Le danger du contenu généré par LLM
Les grands modèles linguistiques (LLM), communément appelés solutions d’IA ou d’IA, s’ils sont utilisés intelligemment, peuvent certainement être utiles. Par exemple, je bénéficie de l’assistance des fonctions appropriées lorsqu’il s’agit de traductions, mais je peux ensuite vérifier les résultats. Mais j’avais aussi clairement mis en garde ici sur le blog et signalé plus fréquemment le problème lorsque les solutions d’IA sont utilisées sans réflexion. Il y a l’article Restez à l’écart : les résultats de recherche Google AI sont un désastre !, dans lequel j’explique pourquoi j’ai désormais décidé de masquer les résultats de recherche Google AI, car ils « induisent » régulièrement les gens en erreur.
On sait également que les avocats, notamment aux États-Unis, aiment que leurs dossiers soient formulés à l’aide de solutions d’IA. Des avocats y ont déjà été sanctionnés par les tribunaux parce que leurs mémoires générés par l’IA contenaient des jugements simplement fabriqués, c’est-à-dire hallucinés. Ce qui est encore plus problématique, c’est que les juges américains s’appuient également sur l’IA et qu’il y a eu des « condamnations injustifiées » basées sur l’IA qui ne peuvent pas être facilement annulées. J’ai écrit dans l’article Hypothèques techniques : la révolution de l’IA doit-elle échouer ? – La partie 2 a souligné ce problème.
Le procès en annulation généré par l’IA a été rejeté
En Autriche, le recours en annulation d’un avocat a été rejeté par la Cour suprême (OGH) car il a clairement été créé par une IA. Un lecteur de blog m’a signalé le cas (merci pour cela), qui a été préparé par l’ORF Steiermark dans cet article.

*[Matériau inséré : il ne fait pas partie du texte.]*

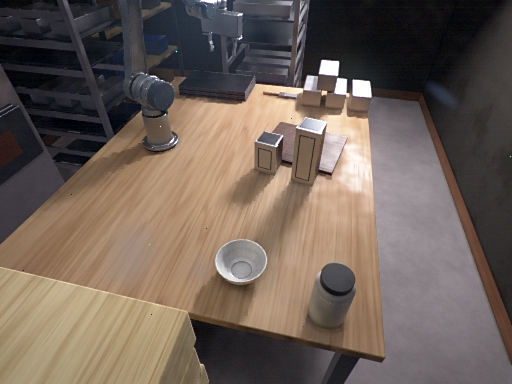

Il s’agissait d’une affaire pénale dans laquelle une personne avait été condamnée par le tribunal pénal régional de Graz pour, entre autres, trafic de stupéfiants. L’avocat de cette personne souhaitait intenter une action dite en annulation devant la prochaine instance et faire appel.
En examinant le mémoire soumis, les juges de la Cour suprême (OGH) ont remarqué qu’il avait probablement été créé par une IA sans aucun contrôle technique. Le recours en annulation invoquait des décisions de la Cour suprême qui n’avaient jamais existé. Le tribunal a évoqué de nombreuses citations erronées dans le mémoire, un problème déjà bien connu dans la correspondance juridique aux États-Unis.
La Cour suprême a rejeté le recours en annulation et l’a justifié par la déclaration suivante : « Le mémoire supplémentaire, entrecoupé de nombreuses citations erronées (concernant d’une part des résultats de procédure allégués et d’autre part des décisions de la Cour suprême qui n’existent pratiquement pas du tout ou du moins pas sur le sujet spécifié), et qui a apparemment été créé sans aucun contrôle technique (…) par la soi-disant ‘intelligence artificielle’, satisfait à l’exigence d’indiquer clairement et définitivement les motifs de nullité, c’est-à-dire un fait qui constitue une nullité. « Fournir un niveau d’argumentation approprié à la Cour suprême en tant que juridiction la plus élevée (…) ne s’en rapproche pas et évite donc une réponse substantielle. »
Cette réponse était claire : quand je regarde maintenant avec quelle absence de critique les extraits d’IA les plus scandaleux sont souvent acceptés, j’ai une opinion complètement différente. Il y aura encore des perturbations jusqu’à ce que les personnes occupant des postes de décision se réveillent.